DRL IS NOT THE CONSCIENCE OF AMERICA
The purpose of the DRL chief is not to serve as the moral human rights chief of the country, or the conscience of the nation, as even the Russians think that the job of Lukin, the human rights commissioner appointed by parliament, should be. The purpose of the DRL chief is to serve as America's moral voice on human rights problems to other countries, and have bilateral talks or take part in multilateral institutions where human rights are on the agenda. I don't have a problem with that kind of role as part of a state that has to make compromises and cannot function as a purely-principled entity; my problem is when human rights advocates take up this role in the belief they are doing good. Obviously, America's problems on these other topics make it increasingly vulnerable to charges of double standards, a point that HRW endlessly preaches on in its recommendations at the end of every report.
Indeed, one of the ways HRW constantly indulges in moral equivalency is to intone piously that if the US pursues some bad thing, like pressuring Amazon not to accept WikiLeaks files, it is making it hard to pressure China on its bad behaviour controlling the Internet. I'm not the one who subscribes to this skewed notion, but it's funny when those who do suddenly decide the "lessons" don't matter anymore.
We could have a long debate about moral equivalency and America's role in the world and I'm happy to, but let me summarize this issue for you about America: it's a seven-lane Texas highway coming in (immigrants from all over the world); it's a cow-path going out (Edward Snowden). Ok, then. Next.
NSA Surveillance
Tom will have to learn how to wince convincingly and look sympathetic and privately guide visiting critics to Ken Roth's thinky piece on the subject, because he will not be able to address this subject in any kind of significant way himself. This office does not exist for crafting America's overall position on a variety of human rights issues in the world, writ large. That is, sure, it has a role. But higher-ups at State will decide the real issues around the NSA and Snowden and Manning, and Syria and chemical warfare and aid to rebels or peace talks with Israel or what to say to Putin at the G20 -- the NSC and of course the White House have the real say. Maybe DRL will be on the morning phone calls.

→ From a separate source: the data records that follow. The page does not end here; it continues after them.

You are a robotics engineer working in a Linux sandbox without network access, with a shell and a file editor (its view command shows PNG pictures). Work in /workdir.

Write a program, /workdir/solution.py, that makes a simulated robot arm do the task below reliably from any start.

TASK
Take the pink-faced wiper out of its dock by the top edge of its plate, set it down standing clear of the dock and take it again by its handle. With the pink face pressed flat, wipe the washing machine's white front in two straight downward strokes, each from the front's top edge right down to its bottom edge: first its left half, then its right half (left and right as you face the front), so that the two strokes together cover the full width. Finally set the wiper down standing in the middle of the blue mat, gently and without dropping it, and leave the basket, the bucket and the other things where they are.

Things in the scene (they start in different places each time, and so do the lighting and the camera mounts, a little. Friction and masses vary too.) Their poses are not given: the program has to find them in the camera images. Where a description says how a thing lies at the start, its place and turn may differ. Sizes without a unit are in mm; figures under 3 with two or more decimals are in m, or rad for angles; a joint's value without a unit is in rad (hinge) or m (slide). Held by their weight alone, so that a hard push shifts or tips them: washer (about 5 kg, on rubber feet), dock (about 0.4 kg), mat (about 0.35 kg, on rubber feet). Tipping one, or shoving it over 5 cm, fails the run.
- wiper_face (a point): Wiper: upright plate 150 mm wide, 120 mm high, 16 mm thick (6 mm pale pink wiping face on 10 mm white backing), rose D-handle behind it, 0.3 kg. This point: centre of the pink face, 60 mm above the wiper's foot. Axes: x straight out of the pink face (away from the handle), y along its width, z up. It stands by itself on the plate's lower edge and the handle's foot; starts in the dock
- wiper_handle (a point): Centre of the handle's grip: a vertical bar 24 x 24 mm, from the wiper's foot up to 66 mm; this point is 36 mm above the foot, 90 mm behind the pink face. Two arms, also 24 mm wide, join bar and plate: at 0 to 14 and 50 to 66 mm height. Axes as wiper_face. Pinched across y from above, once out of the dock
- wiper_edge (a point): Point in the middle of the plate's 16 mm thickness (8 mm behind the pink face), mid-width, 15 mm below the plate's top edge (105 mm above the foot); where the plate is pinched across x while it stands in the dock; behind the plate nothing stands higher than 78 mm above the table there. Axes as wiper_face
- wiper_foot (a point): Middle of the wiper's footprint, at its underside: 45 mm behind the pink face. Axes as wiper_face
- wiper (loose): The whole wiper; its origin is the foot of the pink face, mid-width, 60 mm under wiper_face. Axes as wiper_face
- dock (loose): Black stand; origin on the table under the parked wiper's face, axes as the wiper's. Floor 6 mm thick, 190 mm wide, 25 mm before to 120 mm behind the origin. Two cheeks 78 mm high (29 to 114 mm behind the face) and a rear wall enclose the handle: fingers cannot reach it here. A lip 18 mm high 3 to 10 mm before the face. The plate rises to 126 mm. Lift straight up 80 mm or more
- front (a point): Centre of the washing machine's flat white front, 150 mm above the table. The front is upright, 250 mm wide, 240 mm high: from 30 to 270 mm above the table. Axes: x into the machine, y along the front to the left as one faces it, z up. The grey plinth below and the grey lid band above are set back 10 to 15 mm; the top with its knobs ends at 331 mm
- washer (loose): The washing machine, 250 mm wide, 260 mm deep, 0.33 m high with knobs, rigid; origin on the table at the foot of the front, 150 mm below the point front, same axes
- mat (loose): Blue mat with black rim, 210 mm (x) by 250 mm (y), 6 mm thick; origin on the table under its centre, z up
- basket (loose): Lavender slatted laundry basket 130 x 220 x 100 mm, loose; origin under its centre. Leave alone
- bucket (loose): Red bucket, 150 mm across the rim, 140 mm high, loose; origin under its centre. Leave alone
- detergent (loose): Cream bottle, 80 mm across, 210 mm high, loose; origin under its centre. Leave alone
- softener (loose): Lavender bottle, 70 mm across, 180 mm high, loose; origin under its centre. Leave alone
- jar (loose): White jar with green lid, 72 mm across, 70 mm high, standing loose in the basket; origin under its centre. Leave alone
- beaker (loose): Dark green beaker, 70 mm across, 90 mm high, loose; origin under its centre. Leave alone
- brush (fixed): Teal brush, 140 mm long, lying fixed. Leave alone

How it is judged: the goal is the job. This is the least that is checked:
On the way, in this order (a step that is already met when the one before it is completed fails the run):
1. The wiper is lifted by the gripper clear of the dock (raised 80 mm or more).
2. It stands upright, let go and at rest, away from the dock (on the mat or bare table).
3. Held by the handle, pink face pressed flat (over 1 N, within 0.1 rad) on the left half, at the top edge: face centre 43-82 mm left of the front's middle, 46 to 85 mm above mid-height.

But maybe it won't...
That's why some people "in the building" were filled with chagrin at yet another NGO type coming in and having to represent their turf -- NGOs aren't skilled bureaucratic infighters, they only know how to be antagonistic.
Nothing is going to happen on Guantanamo, the ICC, drones, NSA surveillance except perhaps some clucking that good people can't get anything done due to the CIA or the DOD. "My hands are tied," one can hear Malinowski saying -- like his predecessor, Mike Posner, another veteran NGO human rights leader who served as Assistant Secretrary of State for DRL in Obama's first term.